The only one who can satisfy infinite desires is God. Selfishness will have us deny our relationship with God, to detach ourselves from God and only engage and satisfy our own ego.  If we do so completely, we will be left only with ourselves, and the limited potentiality we have, a potentiality which will not be able to fulfilling our never-ending desires in eternity; we will find ourselves becoming more and more dissatisfied with what we have, and through that dissatisfaction, we will even find ourselves becoming pained by what we lack, a pain which will also grow in eternity. This is what the state of hell entails. On the other hand, if we detach ourselves from ourselves, and open ourselves up to union with God by proper self-denial (which is not to be confused with some nihilistic hate for ourselves), we will find that God will fulfil our every desire, making sure that eternity is one of continuous growth in peace and joy because we are open to and united to the  unlimited potential found in the divine life itself.

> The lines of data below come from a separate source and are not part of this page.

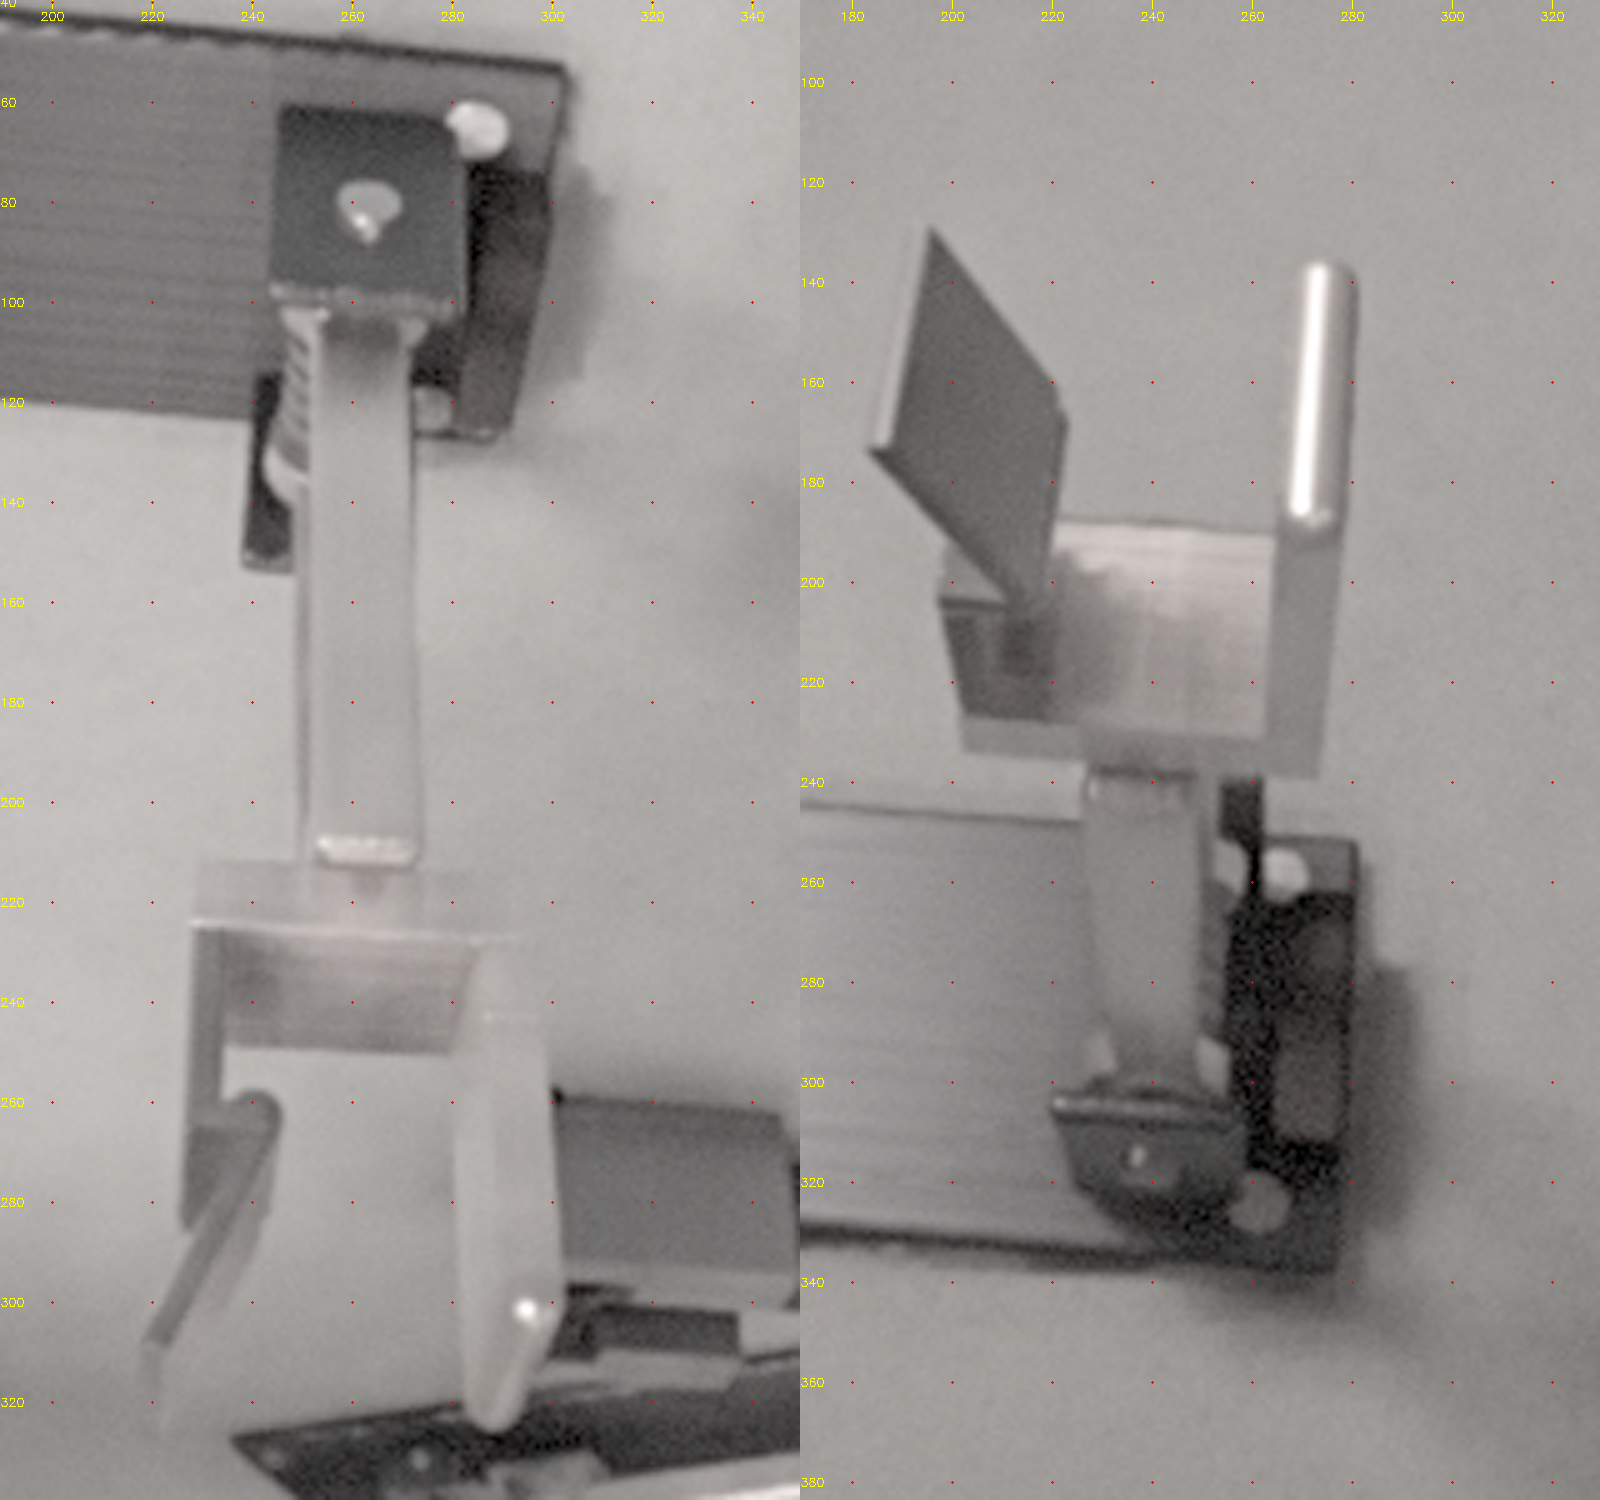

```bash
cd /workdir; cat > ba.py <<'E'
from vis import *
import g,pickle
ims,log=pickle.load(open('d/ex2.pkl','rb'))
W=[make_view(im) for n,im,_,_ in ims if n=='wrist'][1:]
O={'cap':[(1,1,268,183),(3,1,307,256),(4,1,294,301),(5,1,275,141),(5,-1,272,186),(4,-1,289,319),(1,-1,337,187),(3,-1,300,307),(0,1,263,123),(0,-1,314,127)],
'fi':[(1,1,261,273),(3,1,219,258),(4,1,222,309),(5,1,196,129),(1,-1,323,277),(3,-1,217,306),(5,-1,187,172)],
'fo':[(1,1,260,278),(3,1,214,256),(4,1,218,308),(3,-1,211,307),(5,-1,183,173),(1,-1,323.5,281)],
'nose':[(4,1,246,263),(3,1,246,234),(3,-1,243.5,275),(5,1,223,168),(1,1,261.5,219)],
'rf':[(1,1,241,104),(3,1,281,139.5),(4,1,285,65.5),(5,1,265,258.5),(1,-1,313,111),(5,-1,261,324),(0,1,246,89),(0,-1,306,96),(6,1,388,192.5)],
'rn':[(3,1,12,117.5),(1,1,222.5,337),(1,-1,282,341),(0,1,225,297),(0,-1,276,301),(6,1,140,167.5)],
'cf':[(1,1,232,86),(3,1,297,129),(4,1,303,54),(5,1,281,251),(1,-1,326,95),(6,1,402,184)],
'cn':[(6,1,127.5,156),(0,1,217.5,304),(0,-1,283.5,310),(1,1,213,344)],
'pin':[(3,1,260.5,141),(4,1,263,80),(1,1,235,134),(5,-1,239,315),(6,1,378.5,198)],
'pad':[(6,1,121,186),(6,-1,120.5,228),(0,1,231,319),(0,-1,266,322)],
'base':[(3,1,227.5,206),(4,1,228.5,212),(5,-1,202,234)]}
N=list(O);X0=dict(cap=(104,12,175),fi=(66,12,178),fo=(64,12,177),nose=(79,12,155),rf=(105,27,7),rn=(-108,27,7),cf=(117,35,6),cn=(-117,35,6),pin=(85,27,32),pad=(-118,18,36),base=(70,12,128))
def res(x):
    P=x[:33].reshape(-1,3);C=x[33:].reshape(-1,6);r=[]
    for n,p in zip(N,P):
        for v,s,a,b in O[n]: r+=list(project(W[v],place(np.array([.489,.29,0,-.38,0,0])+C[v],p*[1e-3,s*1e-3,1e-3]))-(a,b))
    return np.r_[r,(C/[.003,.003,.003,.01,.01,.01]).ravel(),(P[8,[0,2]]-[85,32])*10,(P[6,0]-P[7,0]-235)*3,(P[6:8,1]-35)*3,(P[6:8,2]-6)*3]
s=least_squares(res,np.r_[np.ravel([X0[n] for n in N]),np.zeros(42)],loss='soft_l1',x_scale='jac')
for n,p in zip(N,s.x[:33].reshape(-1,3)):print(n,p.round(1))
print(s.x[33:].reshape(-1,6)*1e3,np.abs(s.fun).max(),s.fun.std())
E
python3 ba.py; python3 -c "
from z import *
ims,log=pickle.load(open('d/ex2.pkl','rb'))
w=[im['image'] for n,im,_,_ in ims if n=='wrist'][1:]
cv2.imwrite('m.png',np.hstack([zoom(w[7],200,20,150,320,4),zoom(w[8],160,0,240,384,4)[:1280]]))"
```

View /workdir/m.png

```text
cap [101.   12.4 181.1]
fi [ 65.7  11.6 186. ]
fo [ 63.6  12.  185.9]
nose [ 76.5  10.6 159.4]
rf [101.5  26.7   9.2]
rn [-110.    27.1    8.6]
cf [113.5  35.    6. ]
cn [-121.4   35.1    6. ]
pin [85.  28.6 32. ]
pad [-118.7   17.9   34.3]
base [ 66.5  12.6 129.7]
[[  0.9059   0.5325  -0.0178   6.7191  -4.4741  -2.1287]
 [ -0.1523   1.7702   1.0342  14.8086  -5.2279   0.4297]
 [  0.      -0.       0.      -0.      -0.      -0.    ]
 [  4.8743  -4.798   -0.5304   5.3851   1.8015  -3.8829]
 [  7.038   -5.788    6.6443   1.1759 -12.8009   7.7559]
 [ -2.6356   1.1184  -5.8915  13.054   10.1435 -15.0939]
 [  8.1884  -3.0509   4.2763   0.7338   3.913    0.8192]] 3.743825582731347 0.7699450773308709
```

This is why it is important to understand hell, and even heaven, to be states of being more than mere places, and why, because they are states, we can have a foretaste of each in our present life. We can have some hellish experience during our temporal existence, and because we have, we can reconsider our lives and change them so we do not have to suffer the state of hell for eternity.  Others experience a foretaste of the kingdom of God, such as St. Paul when he talked about his experience of the “third heaven” (cf. 2 Cor. 12:2-4).

When we understand we can and likely will experience elements of both heaven and hell in our temporal life, we will begin to understand better how we could end up experiencing either in eternity; if we pay careful attention, we can learn from the experiences, let them shape and direct us so we do not end up becoming so self-attached, we cut ourselves off from eternal beatitude. We will embrace love as it is love which helps us die to the self without nihilism, that is, it is love which has us open to receive what others, including and especially God, can and will provide to us When we do that, we will begin to have a new understanding and appreciation for creation itself, for, as Bulgakov says, love gives us the vision and understanding which we need:

Only love gives wisdom, only love gives vision, only love gives forgiveness. The one who loves receives the ability to look upon another as the other sees himself. We are divided from one another by self-love, self-concern, and self-interest. Our gaze is obscured by the partiality of our judgment and vision; we always, when thinking of another, think of ourselves, of our own feelings but not of the other and his feelings. We must feel what the other feels, and then our eyes will be opened. Through the experience of love one receives this experience of wisdom, the knowledge of the other, of one’s neighbor, of one’s friend. [3]

Selfishness, self-attachment, that is, self-love which is love for ourselves all alone, will never give us that vision, and so never will provide us the path to beatitude. All it offers is a limited good, one which might at first satisfy, but  it will not satisfy for long, and once that satisfaction is gone, all we will have is ourselves; we will then be so full of desires which will never be met, they will only bring us pain and sorrow.

[1] George A. Maloney, SJ, Communion of Saints (Hauppauge, NY: Living Flame Press, 1988), 169.

[2] Vladimir Solovyey, God, Man & The Church. The Spiritual Foundations Of Life. Trans. Donald Attwater (Cambridge: James Clarke & Co., 2016), 29.

[3] Sergius Bulgakov. Spiritual Diary. Trans. Mark Roosien and Roberto J. De La Noval (Brooklyn, NY: Angelico Press, 2022), 148-9 [8/21.V.1925].